Основываясь на этой грани христианской ментальности англичан, Говард пытался призвать заключенных к праведности, суля в качестве потенциальной награды телесное исцеление. Предлагая ввести в практику ежедневные богослужения и индивидуальные беседы со священником, он подчеркивал, что душа нуждается во врачевании, как больное тело. Тот, кто жаждет исцеления тела, должен начать с очищения души. Пуританское сознание, убежденное в том, что «человек мертв по преступлениям и грехам»26, легко принимало веру в «вечную тюрьму Ада» и вечное проклятие для грешников. Картина «адовой тюрьмы» была знакома даже юным прихожанам, разглагольствования о вечных мучениях, в которые погружается душа грешника, входили в обязательную часть проповеди священника, стращавшего толпу накануне публичной казни преступников: «ввергнут их в печь огненную: там будет плач и скрежет зубов»27 и «тот будет пить вино ярости Божией, вино цельное, приготовленное в чаше гнева Его, и будет мучим в огне и сере пред святыми Ангелами и пред Агнцем, и дым мучения их будет восходить во веки веков, и не будут иметь покоя ни днем, ни ночью поклоняющиеся зверю и образу его и принимающие начертание имени его»28.

Однако Говард не относился к ортодоксальным пуританам, убежденным в предопределенности проклятие. Скорее он был близок к умеренным протестантам, считавших, что покаяние и возвращение к благочестивой жизни может привести к избавлению. Евангелисты старались вселить в верующих надежду, что Божье прощение настигнет тех, кто истинно верит, напоминали заключенным, что «провидение предсказуемо» и поместило их в эти условия за нарушение нравственных законов Завета. И если «страдание – логическое завершение плохой дорожки, на которую вступил преступник», то только изменение этого выбранного пути отведет его от пучины страданий, мук и лишений29. Но прощение достигается в упорной ежеминутной и постоянной духовной работе над собой, в способности подавить свои злые наклонности и очистить собственную жизнь и жизнь общества в целом30.
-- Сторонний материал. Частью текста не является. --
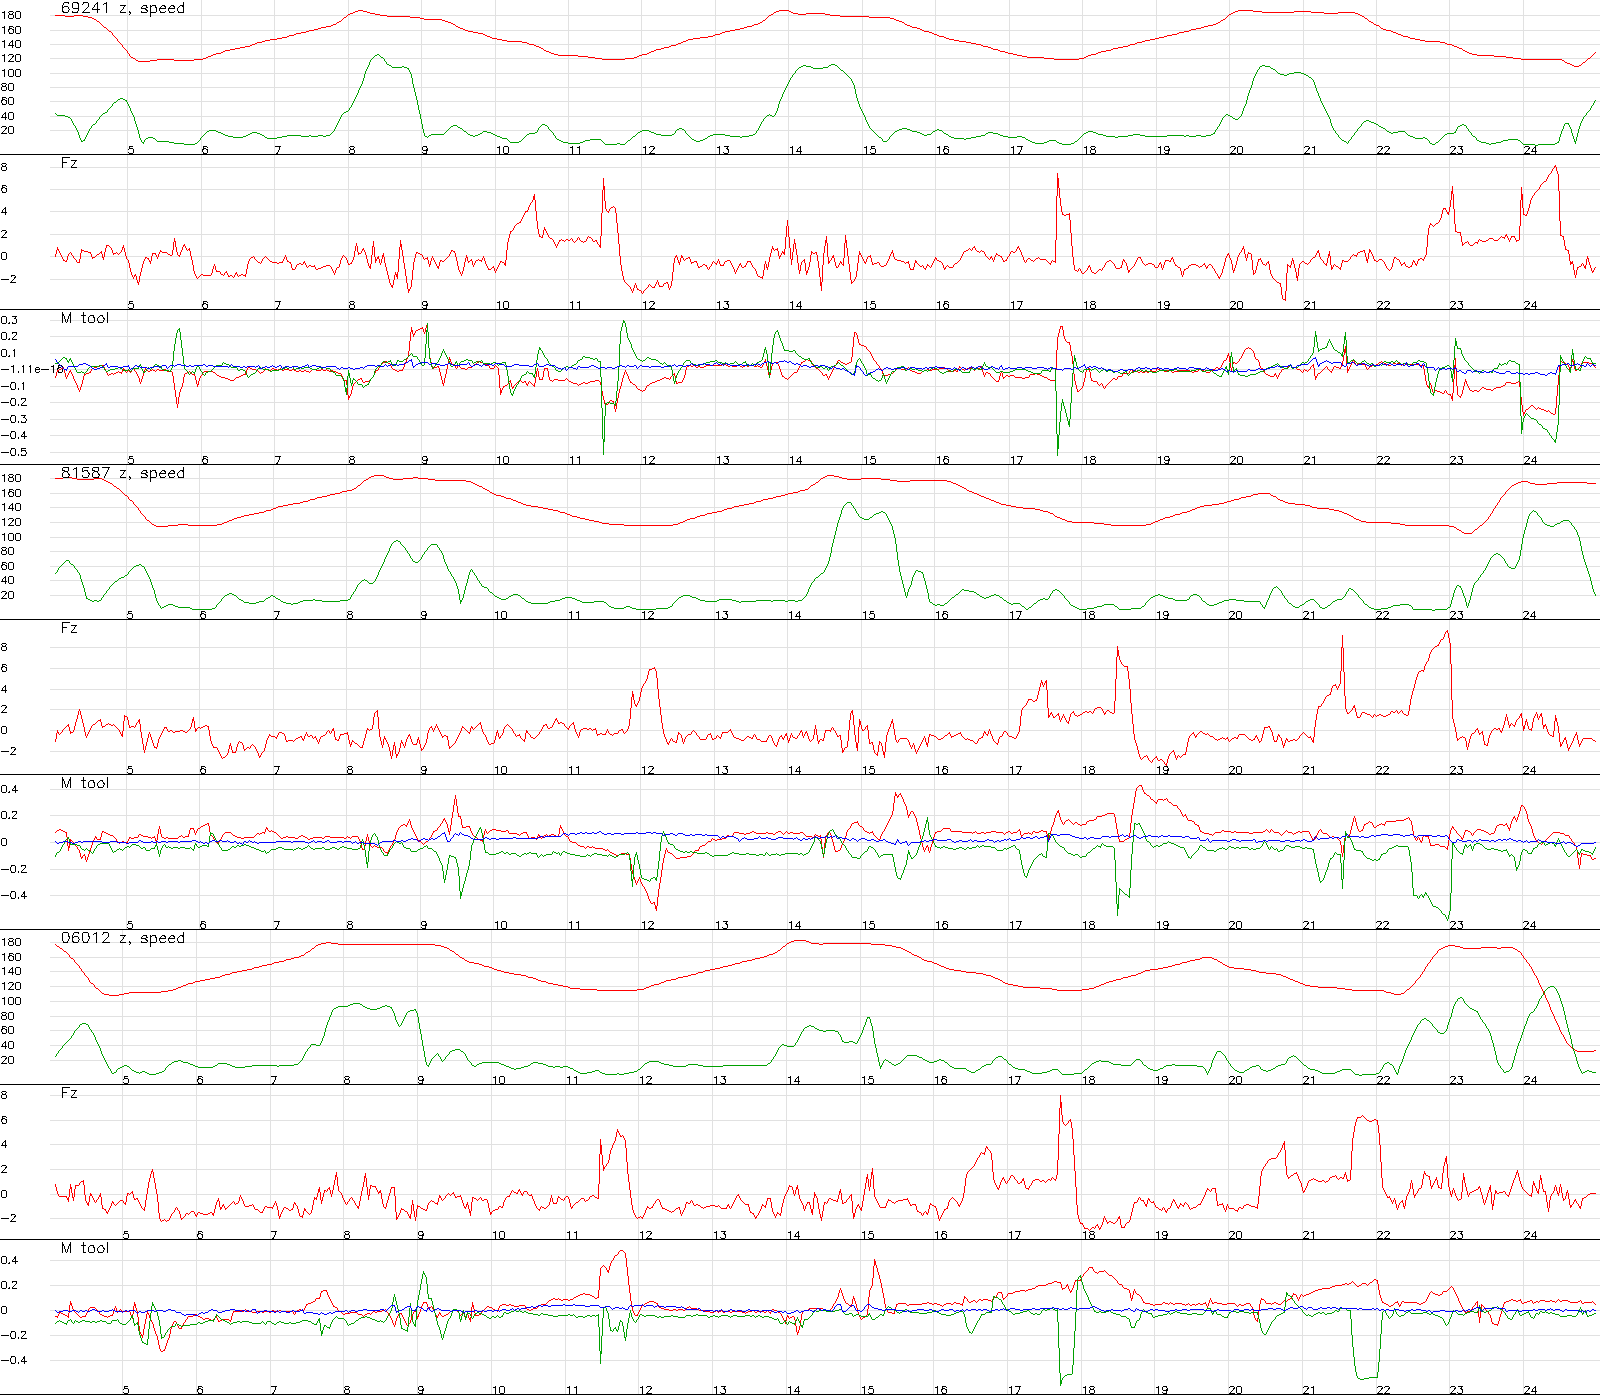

В год смерти Говарда в свет вышла религиозная брошюра «Проповеди для узников», эпиграф к которой возвещал: «в память о Джоне Говарде, который неутомимо стремился облегчить бедственное положение узников… и пожертвовал собой в служении человечеству»31. Анализ содержания предлагаемых проповедей выявляет «пошаговую программу» покаяния и обретения надежды на спасение. Для нравоучительных бесед предлагались соответствующие притчи и назидания Священного Писания, к примеру: «Бойтесь того, кто, по убиении, может ввергнуть в геенну»32, «Худые сообщества развращают добрые нравы»33, «Кающийся вор»34, «Узник надежды – это узник Господа»35 и др.

Говард понимал, что болезни тела не искоренить только исцелением души. Поэтому, забота о санитарном состоянии тюрем также становится во главу угла его борьбы за модернизацию системы наказания. Он составил минимальный набор санитарных правил, предъявляемых к тюремному помещению: система вентиляции, условия для организации карантина, здоровое питание, наличие штатного фельдшера. Говард последовательно проводил мысль, что, только совместив попечительство о душе с заботой о теле, реформаторы увеличат шансы заключенных на выживание и возвращение в общество. Практическое воплощение этой мысли выразилось в требовании введения штатных должностей тюремного персонала – врача и капеллана. С 1773 г. городские магистраты получили санкцию парламента назначать в тюрьмы священника и врача за соответствующую заработную плату, но это не получило широкого распространения36. Жалование, которое могли выделить магистраты, было таким мизерным, что зачастую врачи и священники посещали заключенных исключительно движимые милосердием. Голландская исследовательница Л. Хааконсен убеждена, что образ Христа-врачевателя помог европейским врачам сформировать свой кодекс этики: как перед Богом все пациенты равны, как Христос врачевал всех – и бедных, и нечестивых, так и врач должен нести моральную ответственность перед всеми слоями населения, будь то богатые или бедные, уважаемые граждане или отверженные в глазах общества преступники, наполнявшие тюрьмы37.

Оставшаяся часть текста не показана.